How high might prices climb? The USDA issues food price forecasts on the 25th of each month. The June forecast (issued when corn was just under $6 a bushel, versus close to $7.80 now) called for price increases of 2.5% to 3.5% this year for food eaten at home, versus a 4.8% last year and a 2.8% yearly increase, on average, over the past two decades. The 2012 forecast includes 4% to 5% increases for beef, 1% to 2% for eggs and 2% to 3% for dairy.

For affected foods, prices should start to rise in about two months, says Mr. Volpe. The first items to be hit will be dairy and eggs, because of the relatively short time between when cows and chickens consume corn feed and those products go to market.
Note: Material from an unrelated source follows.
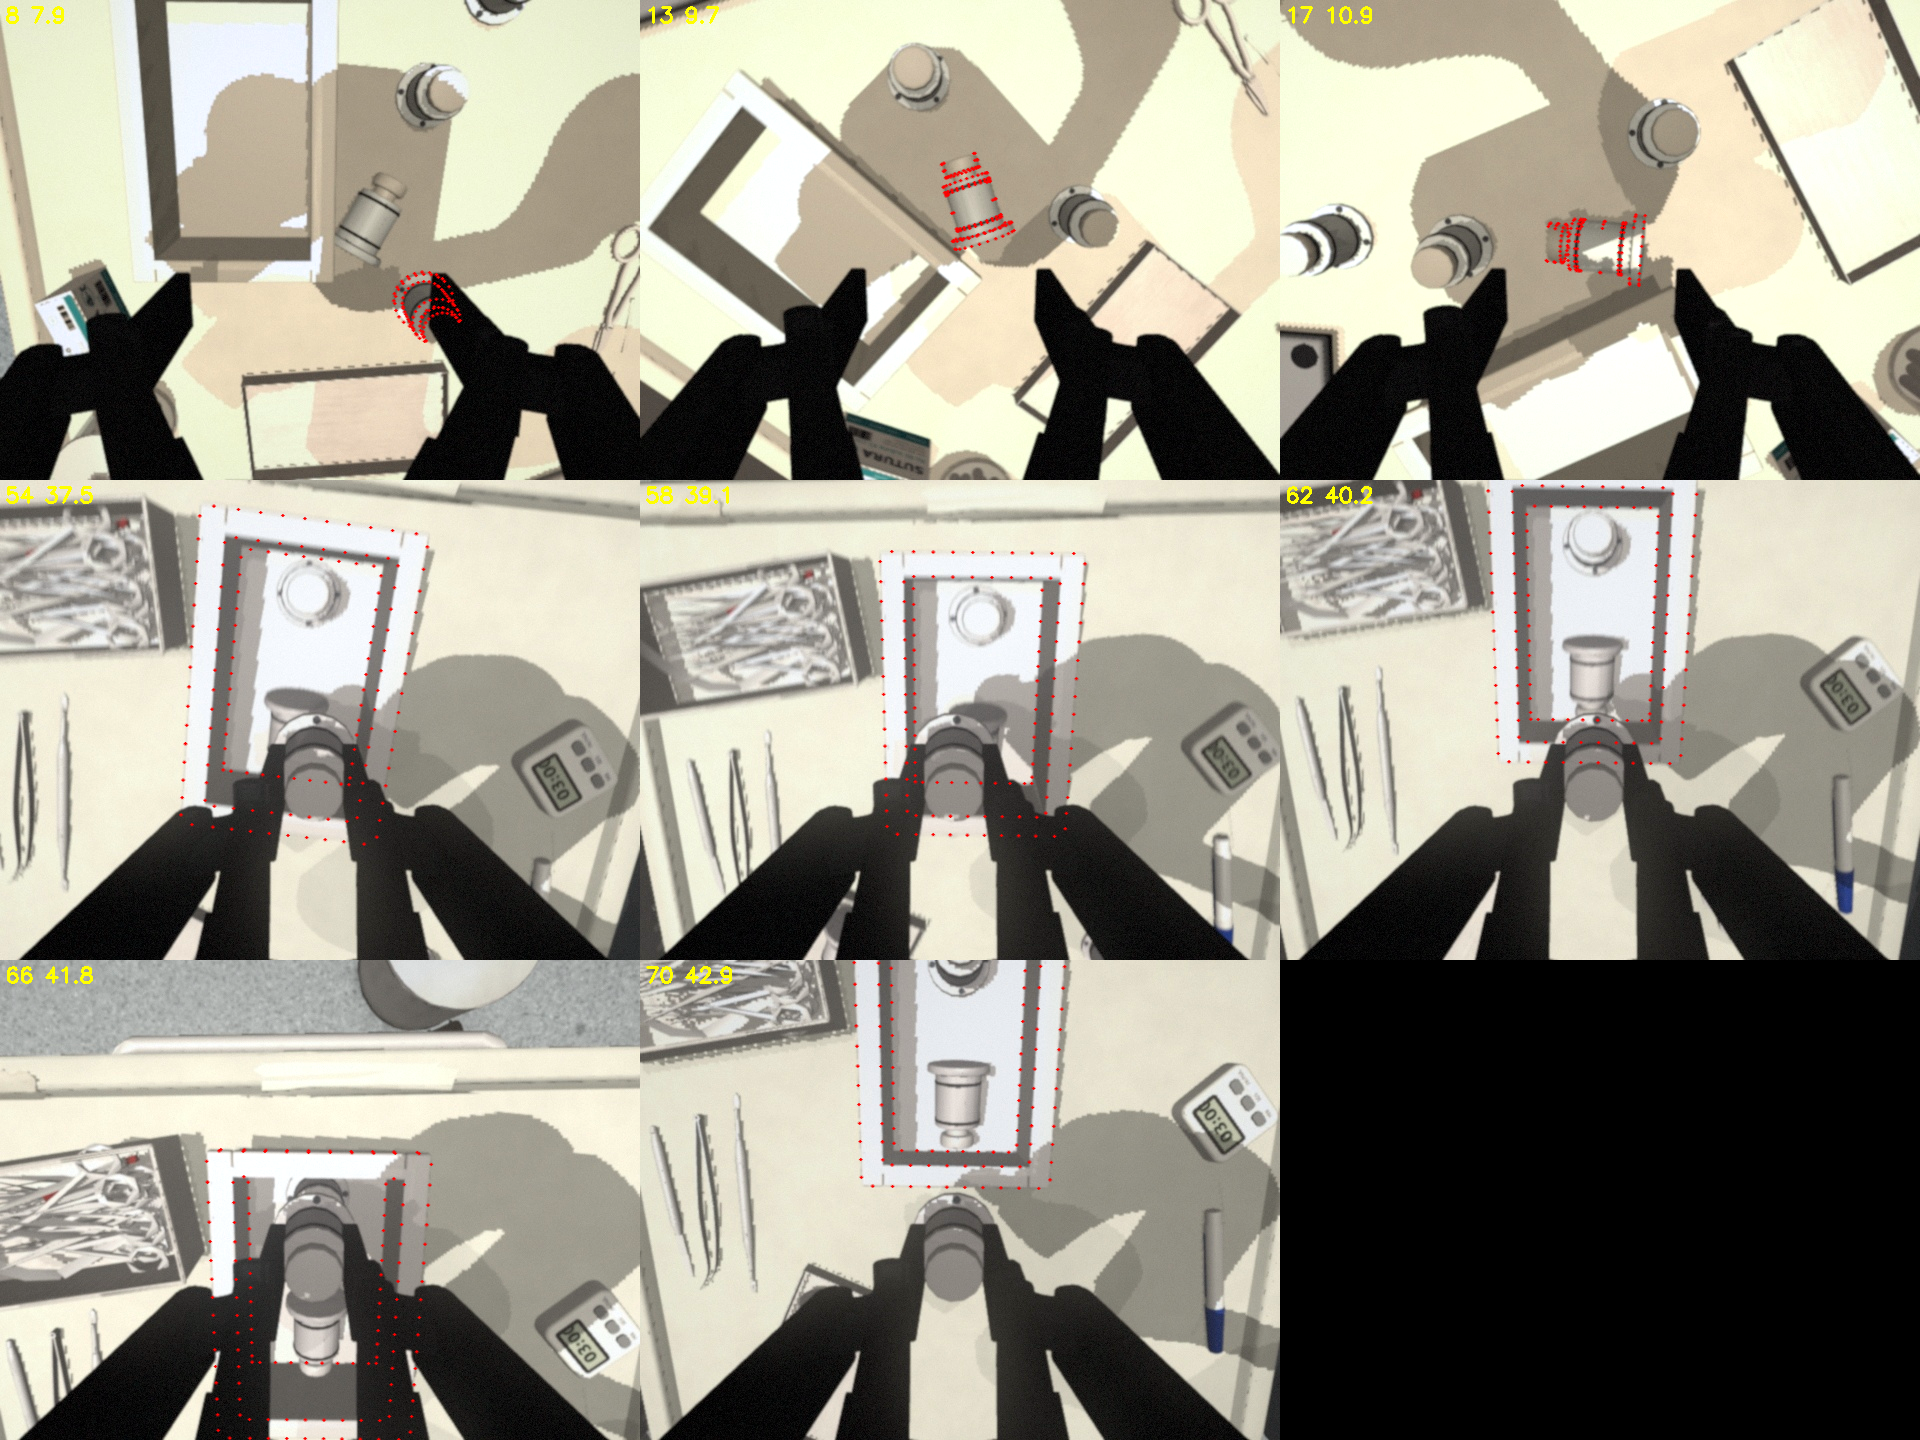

Next will be meats, in order of animal size, starting with chicken and leading to beef.

The July 25 forecast will be more telling, because it will take greater account of higher corn prices. It will also reflect a change in the direction of energy prices. U.S. crude oil hit a nine-month low of $77.28 a barrel on June 28, but has since climbed 14%. Energy makes up 3.5 cents of each dollar shoppers spend on food.

Shoppers can make some rough estimates of their own. A bushel of corn is 56 pounds, so with corn near $7.80 a bushel, it costs about 14 cents a pound. It takes 2.6 pounds of corn to produce one pound of steer, 3.6 pounds per pound of hog and two pounds per pound of chicken, according to data collected by the National Corn Growers Association from various meat trade groups. Eggs require four pounds of corn per dozen and milk, 1.8 pounds of corn per gallon.

Food and beverages, including restaurant meals, make up 15% of the money a typical consumer spends, according to the Bureau of Labor Statistics.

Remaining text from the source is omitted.